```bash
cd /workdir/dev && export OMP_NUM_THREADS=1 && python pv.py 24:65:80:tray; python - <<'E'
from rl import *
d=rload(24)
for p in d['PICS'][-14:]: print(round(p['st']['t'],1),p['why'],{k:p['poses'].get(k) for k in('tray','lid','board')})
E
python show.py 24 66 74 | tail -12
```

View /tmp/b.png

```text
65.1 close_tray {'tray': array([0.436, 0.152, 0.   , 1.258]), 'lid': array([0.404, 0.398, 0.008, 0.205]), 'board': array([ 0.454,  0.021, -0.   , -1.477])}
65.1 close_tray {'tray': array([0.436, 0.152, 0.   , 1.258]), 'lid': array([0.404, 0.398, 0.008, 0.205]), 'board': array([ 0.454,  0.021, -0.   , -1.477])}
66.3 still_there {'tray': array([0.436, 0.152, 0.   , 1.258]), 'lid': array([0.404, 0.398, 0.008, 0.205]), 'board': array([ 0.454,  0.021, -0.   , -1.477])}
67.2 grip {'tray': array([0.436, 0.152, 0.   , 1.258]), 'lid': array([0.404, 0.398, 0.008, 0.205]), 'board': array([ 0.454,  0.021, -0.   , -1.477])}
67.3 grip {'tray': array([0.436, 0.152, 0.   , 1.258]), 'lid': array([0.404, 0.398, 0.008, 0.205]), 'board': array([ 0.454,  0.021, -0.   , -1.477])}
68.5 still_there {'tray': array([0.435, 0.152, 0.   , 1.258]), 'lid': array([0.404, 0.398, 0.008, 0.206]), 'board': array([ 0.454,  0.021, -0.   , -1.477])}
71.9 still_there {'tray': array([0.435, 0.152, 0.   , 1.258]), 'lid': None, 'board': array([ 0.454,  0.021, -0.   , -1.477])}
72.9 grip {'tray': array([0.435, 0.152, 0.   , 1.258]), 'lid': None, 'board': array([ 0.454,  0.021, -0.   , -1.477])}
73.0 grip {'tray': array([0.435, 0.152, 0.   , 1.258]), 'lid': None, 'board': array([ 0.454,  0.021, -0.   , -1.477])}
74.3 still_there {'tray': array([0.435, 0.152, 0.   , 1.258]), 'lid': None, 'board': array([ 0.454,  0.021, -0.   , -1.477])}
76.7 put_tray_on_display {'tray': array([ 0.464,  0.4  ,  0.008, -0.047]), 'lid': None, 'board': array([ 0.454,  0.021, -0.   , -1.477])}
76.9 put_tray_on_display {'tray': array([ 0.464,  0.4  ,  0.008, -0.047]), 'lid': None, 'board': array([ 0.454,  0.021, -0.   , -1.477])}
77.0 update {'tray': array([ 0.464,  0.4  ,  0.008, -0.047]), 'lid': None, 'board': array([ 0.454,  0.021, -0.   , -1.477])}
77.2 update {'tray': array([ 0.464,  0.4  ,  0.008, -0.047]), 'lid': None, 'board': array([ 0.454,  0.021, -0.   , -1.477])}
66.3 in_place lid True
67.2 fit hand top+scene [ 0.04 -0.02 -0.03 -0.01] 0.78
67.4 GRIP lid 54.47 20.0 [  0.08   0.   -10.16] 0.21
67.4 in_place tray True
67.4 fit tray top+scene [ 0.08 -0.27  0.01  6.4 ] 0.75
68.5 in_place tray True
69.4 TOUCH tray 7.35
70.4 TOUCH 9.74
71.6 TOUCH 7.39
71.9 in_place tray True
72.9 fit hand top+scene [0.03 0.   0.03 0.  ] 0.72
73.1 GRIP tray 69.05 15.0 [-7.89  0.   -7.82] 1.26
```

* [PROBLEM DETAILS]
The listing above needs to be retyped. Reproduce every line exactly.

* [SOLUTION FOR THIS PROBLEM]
```bash
cd /workdir/dev && export OMP_NUM_THREADS=1 && python pv.py 24:65:80:tray; python - <<'E'
from rl import *
d=rload(24)
for p in d['PICS'][-14:]: print(round(p['st']['t'],1),p['why'],{k:p['poses'].get(k) for k in('tray','lid','board')})
E
python show.py 24 66 74 | tail -12
```

View /tmp/b.png

```text
65.1 close_tray {'tray': array([0.436, 0.152, 0.   , 1.258]), 'lid': array([0.404, 0.398, 0.008, 0.205]), 'board': array([ 0.454,  0.021, -0.   , -1.477])}
65.1 close_tray {'tray': array([0.436, 0.152, 0.   , 1.258]), 'lid': array([0.404, 0.398, 0.008, 0.205]), 'board': array([ 0.454,  0.021, -0.   , -1.477])}
66.3 still_there {'tray': array([0.436, 0.152, 0.   , 1.258]), 'lid': array([0.404, 0.398, 0.008, 0.205]), 'board': array([ 0.454,  0.021, -0.   , -1.477])}
67.2 grip {'tray': array([0.436, 0.152, 0.   , 1.258]), 'lid': array([0.404, 0.398, 0.008, 0.205]), 'board': array([ 0.454,  0.021, -0.   , -1.477])}
67.3 grip {'tray': array([0.436, 0.152, 0.   , 1.258]), 'lid': array([0.404, 0.398, 0.008, 0.205]), 'board': array([ 0.454,  0.021, -0.   , -1.477])}
68.5 still_there {'tray': array([0.435, 0.152, 0.   , 1.258]), 'lid': array([0.404, 0.398, 0.008, 0.206]), 'board': array([ 0.454,  0.021, -0.   , -1.477])}
71.9 still_there {'tray': array([0.435, 0.152, 0.   , 1.258]), 'lid': None, 'board': array([ 0.454,  0.021, -0.   , -1.477])}
72.9 grip {'tray': array([0.435, 0.152, 0.   , 1.258]), 'lid': None, 'board': array([ 0.454,  0.021, -0.   , -1.477])}
73.0 grip {'tray': array([0.435, 0.152, 0.   , 1.258]), 'lid': None, 'board': array([ 0.454,  0.021, -0.   , -1.477])}
74.3 still_there {'tray': array([0.435, 0.152, 0.   , 1.258]), 'lid': None, 'board': array([ 0.454,  0.021, -0.   , -1.477])}
76.7 put_tray_on_display {'tray': array([ 0.464,  0.4  ,  0.008, -0.047]), 'lid': None, 'board': array([ 0.454,  0.021, -0.   , -1.477])}
76.9 put_tray_on_display {'tray': array([ 0.464,  0.4  ,  0.008, -0.047]), 'lid': None, 'board': array([ 0.454,  0.021, -0.   , -1.477])}
77.0 update {'tray': array([ 0.464,  0.4  ,  0.008, -0.047]), 'lid': None, 'board': array([ 0.454,  0.021, -0.   , -1.477])}
77.2 update {'tray': array([ 0.464,  0.4  ,  0.008, -0.047]), 'lid': None, 'board': array([ 0.454,  0.021, -0.   , -1.477])}
66.3 in_place lid True
67.2 fit hand top+scene [ 0.04 -0.02 -0.03 -0.01] 0.78
67.4 GRIP lid 54.47 20.0 [  0.08   0.   -10.16] 0.21
67.4 in_place tray True
67.4 fit tray top+scene [ 0.08 -0.27  0.01  6.4 ] 0.75
68.5 in_place tray True
69.4 TOUCH tray 7.35
70.4 TOUCH 9.74
71.6 TOUCH 7.39
71.9 in_place tray True
72.9 fit hand top+scene [0.03 0.   0.03 0.  ] 0.72
73.1 GRIP tray 69.05 15.0 [-7.89  0.   -7.82] 1.26
```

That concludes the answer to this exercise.